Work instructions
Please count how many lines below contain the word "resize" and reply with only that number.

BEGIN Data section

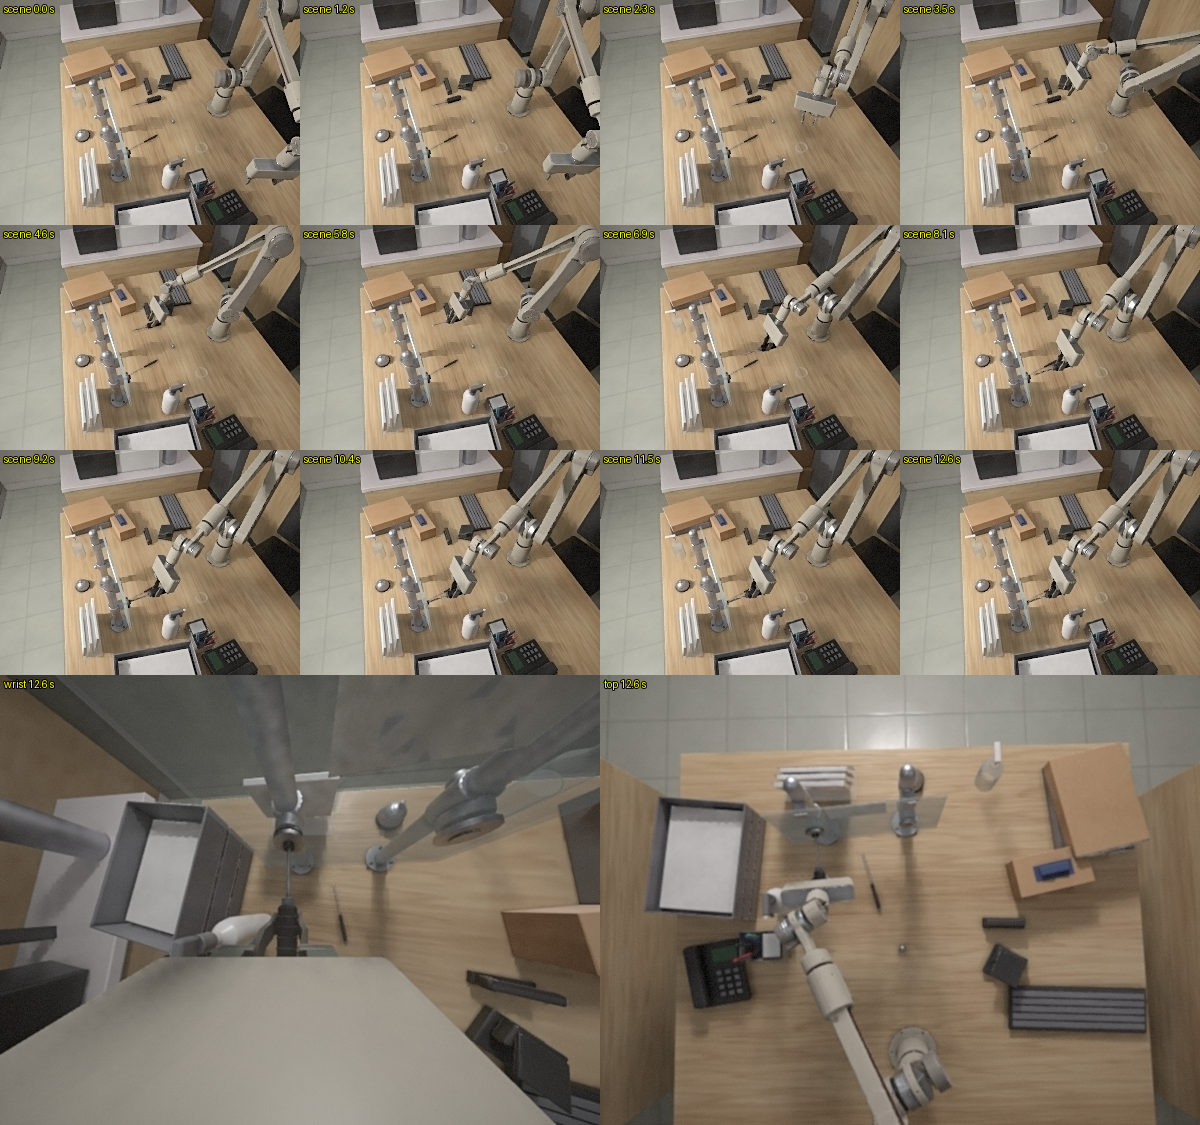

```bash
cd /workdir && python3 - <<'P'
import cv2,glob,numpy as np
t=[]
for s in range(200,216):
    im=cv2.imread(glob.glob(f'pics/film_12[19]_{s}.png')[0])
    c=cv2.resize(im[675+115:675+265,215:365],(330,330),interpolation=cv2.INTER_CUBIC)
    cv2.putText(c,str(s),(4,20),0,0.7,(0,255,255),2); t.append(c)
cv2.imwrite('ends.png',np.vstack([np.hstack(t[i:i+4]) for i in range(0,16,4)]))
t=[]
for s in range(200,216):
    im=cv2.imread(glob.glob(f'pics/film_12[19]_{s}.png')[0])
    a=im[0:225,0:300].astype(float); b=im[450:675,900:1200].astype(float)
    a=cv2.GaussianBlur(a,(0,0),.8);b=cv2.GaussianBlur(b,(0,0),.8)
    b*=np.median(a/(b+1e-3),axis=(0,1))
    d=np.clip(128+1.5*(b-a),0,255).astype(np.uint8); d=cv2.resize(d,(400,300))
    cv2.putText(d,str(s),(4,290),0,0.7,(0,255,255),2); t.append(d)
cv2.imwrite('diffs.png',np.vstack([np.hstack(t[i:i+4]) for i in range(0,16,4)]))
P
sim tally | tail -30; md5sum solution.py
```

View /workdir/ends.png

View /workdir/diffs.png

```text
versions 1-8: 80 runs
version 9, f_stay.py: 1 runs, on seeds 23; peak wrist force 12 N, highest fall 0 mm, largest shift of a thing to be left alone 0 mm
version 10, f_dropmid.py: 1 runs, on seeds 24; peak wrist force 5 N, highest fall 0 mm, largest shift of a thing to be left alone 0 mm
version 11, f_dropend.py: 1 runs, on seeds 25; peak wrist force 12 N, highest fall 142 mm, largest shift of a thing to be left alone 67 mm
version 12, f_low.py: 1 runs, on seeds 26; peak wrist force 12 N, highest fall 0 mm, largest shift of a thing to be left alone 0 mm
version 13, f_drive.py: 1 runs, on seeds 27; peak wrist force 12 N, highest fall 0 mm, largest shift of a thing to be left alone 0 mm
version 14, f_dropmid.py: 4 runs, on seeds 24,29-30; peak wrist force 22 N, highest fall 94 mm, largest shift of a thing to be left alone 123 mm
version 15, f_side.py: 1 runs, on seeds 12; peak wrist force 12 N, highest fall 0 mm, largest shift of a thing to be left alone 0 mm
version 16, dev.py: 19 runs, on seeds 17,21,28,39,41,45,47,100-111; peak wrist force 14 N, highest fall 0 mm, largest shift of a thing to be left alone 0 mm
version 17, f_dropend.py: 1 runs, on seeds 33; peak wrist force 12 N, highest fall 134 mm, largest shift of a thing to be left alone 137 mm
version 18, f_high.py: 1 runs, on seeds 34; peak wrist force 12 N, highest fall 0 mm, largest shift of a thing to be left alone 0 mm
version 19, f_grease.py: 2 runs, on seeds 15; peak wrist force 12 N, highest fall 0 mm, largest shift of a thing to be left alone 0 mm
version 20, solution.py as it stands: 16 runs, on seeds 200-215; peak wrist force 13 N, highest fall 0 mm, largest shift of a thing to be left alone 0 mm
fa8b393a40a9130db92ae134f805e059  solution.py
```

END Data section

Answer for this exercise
2